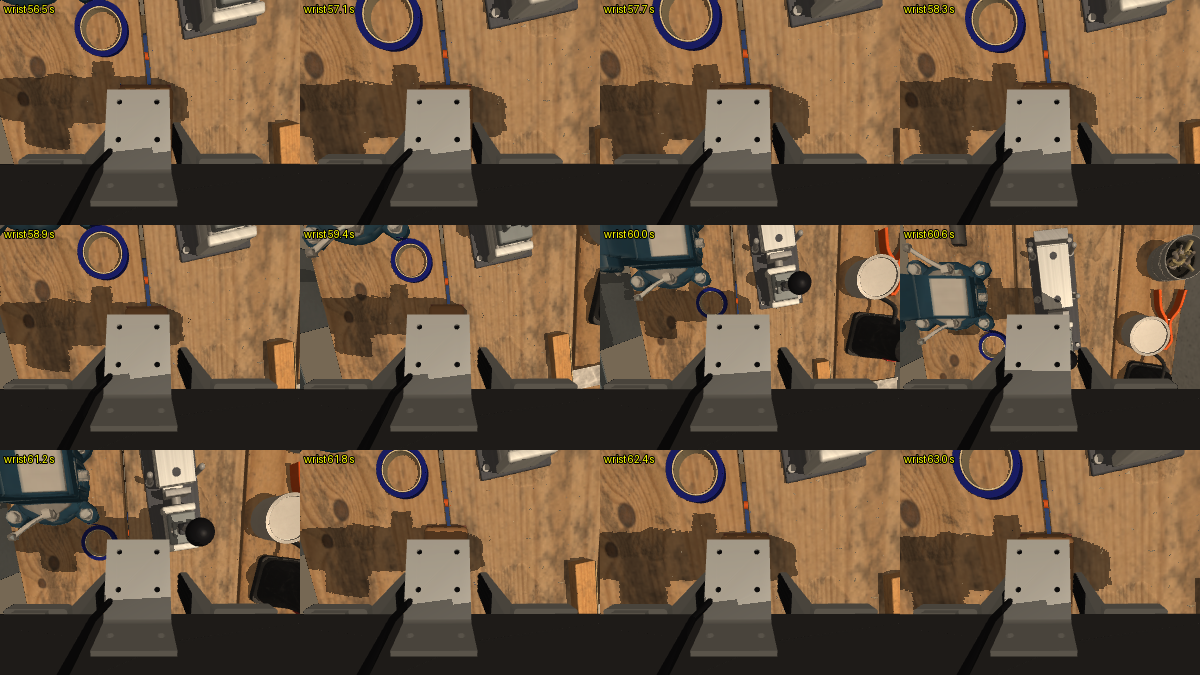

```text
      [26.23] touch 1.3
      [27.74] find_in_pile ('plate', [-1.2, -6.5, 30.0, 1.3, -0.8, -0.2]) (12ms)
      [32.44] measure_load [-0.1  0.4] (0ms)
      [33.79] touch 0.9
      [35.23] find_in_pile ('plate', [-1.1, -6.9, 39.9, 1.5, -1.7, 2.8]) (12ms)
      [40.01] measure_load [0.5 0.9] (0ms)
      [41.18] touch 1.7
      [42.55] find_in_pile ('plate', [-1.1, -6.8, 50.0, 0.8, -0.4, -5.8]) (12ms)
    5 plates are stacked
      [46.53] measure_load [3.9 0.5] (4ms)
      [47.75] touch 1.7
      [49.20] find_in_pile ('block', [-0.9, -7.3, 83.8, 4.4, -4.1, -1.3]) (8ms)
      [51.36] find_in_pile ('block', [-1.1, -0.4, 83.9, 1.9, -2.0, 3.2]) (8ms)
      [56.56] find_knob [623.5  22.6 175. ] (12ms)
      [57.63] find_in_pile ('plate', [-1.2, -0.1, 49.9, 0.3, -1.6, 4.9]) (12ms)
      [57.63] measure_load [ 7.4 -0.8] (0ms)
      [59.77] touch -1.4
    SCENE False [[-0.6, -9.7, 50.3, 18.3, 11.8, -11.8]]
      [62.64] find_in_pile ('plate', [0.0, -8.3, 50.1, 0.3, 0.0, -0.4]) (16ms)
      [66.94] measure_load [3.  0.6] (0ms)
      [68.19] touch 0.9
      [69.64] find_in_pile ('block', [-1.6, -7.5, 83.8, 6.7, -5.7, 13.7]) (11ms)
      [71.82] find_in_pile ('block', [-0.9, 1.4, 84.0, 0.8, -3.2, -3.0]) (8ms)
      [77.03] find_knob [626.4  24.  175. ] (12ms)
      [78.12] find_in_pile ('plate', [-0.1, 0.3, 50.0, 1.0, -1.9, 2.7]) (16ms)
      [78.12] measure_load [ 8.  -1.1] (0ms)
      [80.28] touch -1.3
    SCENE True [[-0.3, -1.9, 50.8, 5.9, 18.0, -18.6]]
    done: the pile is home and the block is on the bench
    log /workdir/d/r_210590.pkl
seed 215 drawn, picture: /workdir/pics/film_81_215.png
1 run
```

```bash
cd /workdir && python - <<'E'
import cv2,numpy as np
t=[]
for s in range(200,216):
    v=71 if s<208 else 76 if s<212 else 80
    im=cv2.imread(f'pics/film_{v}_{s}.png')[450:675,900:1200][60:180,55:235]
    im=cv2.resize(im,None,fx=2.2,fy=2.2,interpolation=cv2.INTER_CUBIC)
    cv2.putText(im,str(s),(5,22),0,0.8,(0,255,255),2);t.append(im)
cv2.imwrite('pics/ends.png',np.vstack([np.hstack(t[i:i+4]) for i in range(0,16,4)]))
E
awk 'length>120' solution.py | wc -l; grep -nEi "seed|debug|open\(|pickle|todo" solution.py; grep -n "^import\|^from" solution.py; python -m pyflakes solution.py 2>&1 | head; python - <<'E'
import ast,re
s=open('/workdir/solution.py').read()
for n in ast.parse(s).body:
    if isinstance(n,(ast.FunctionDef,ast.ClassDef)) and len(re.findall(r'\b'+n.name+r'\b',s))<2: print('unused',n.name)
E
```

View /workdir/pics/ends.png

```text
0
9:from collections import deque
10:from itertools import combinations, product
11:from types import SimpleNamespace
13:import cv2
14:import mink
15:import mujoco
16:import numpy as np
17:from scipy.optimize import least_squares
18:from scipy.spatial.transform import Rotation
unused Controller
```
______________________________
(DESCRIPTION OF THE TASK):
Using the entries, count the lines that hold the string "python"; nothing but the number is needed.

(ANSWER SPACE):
2